Каждый горазд, наверное, себя к книге Иова привязывать. Но когда однажды в воскресенье я была в Петрограде с принцессой[163]
и подошла взять кофе в Эрмитаже-Генштабе – у продавца на телефоне была открыта книга Иова. Тогда я подумала – о! Держись – значит все по замыслу Бога.Бабушка умерла. «Когда вы умрете, где будете хорониться?» Но если я умру, как я смогу себя схоронить? То есть хоронить можно, когда не мертвый. А если мертвый, то как? Сложно. «Когда умрете, тогда и приходите».
Мамлеевщина какая-то.
Хаккинг могил. Процедура: какая музыка будет? Включают музыку. Включите мне Rioji Ikeda[164]
, например. Или что еще можно… Ну давайте еще что-то… Да, Гражданскую Оборону. Что же еще?«Ритуальный транспорт» прочла как «ритуальный спорт».
Интересно, как тусуются гробовщики? Рассказывают про судороги покойников и страшных бандитов?
Моя бабушка работала на закрытом предприятии КБ «Алмаз». И была инженером. Еще очень моральным и хорошим человеком. Человеком-трудом. С мудростью и прекрасным вкусом. Она в семье была человеком, читающим Диккенса и Достоевского. Всегда читала. Когда мама пошла на философский, бабушка пошла на курсы философии. Мудрая была очень. Безупречная. И еще очень красивая.

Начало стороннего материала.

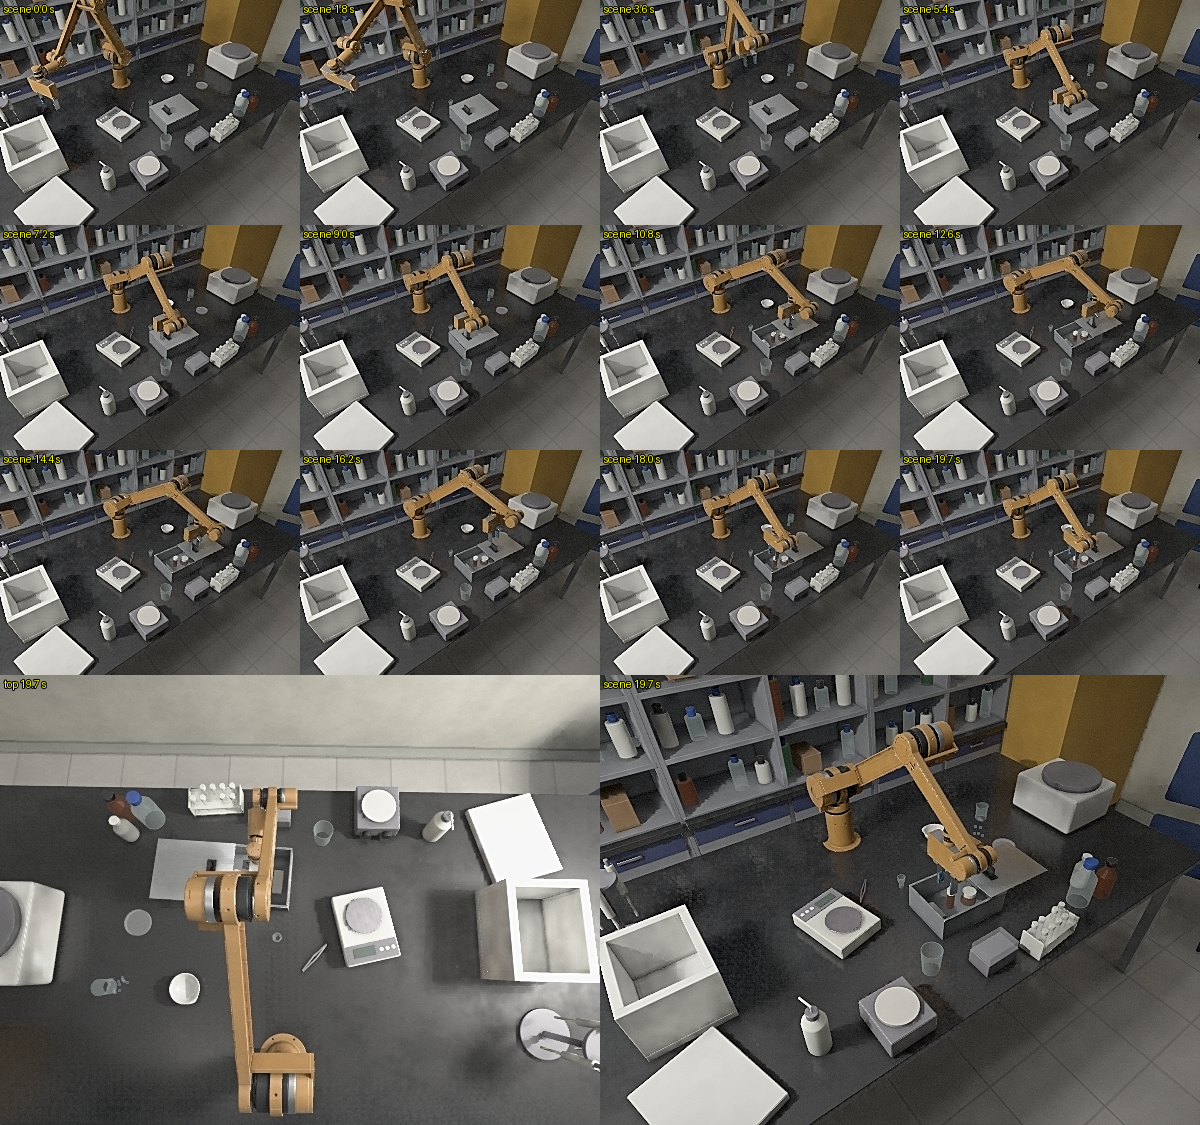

Я, Дарья Александровна, родилась, встретила Лимонова, знала Летова, Курехина, возможно, Парвулеско, и еще важных мертвых. Потом была маленькой, мешая пить водку Лимонову и не-Лимонову. Пыталась играть. Потом… А потом – потом и расскажу. Я в МФЦ.
Это странное такое. Внутри как пластина. И что-то такое, будто бы какое-то внутри не знаю что… Не умею описывать. Главное похоронить, а там видно будет.
Съезжу по делу. Потом вернусь. Потом ритуальный спорт (обязательно, идентично бутылке водки). Ритуальные письма. Ритуальный сон и ритуальный процесс с утра. В инфернальном Reutоff`е[165]
. «Тяп ляп собацка»[166]. Я бы описала это как нечто густое. Плотное. Черное. Вероятнее всего. Не убивающее. Возможно, плита. Внутренний плитник[167].Вывести из этого состояния можно путем резкого разжигания этого угля. В целом есть направления как. И есть горизонт. И я даже по нему немного иду. Мудрость, каждое ее прикосновение дает всход. Глупость, каждый ее всход дает отступление.
Оказывается песни Богдана Самая[168]
предназначены для проживания плитника на солнечном сплетении.Спасибо, Богдан.
Надо в Питер. Наверное, надо в Питер. Наверное, как все закончится, надо в Питер. Наверное, взять захлест и надо в Питер.
Во что я превратилась? Кресты на руках как варежки.
Корона Гогенштауфенов. Сицилийский Дневник. Ковид
MRAK TVOIH GLAZ:
Так хочется, чтобы у моей раны было тысяча свидетелей! Свидетели тяжелых ранений.
Человек строит замок, потом замок рушится, потом человек строит сарай, сарай рушится, потом человек роет нору, нора рушится, потом он умирает – жизненный цикл в одном предложении.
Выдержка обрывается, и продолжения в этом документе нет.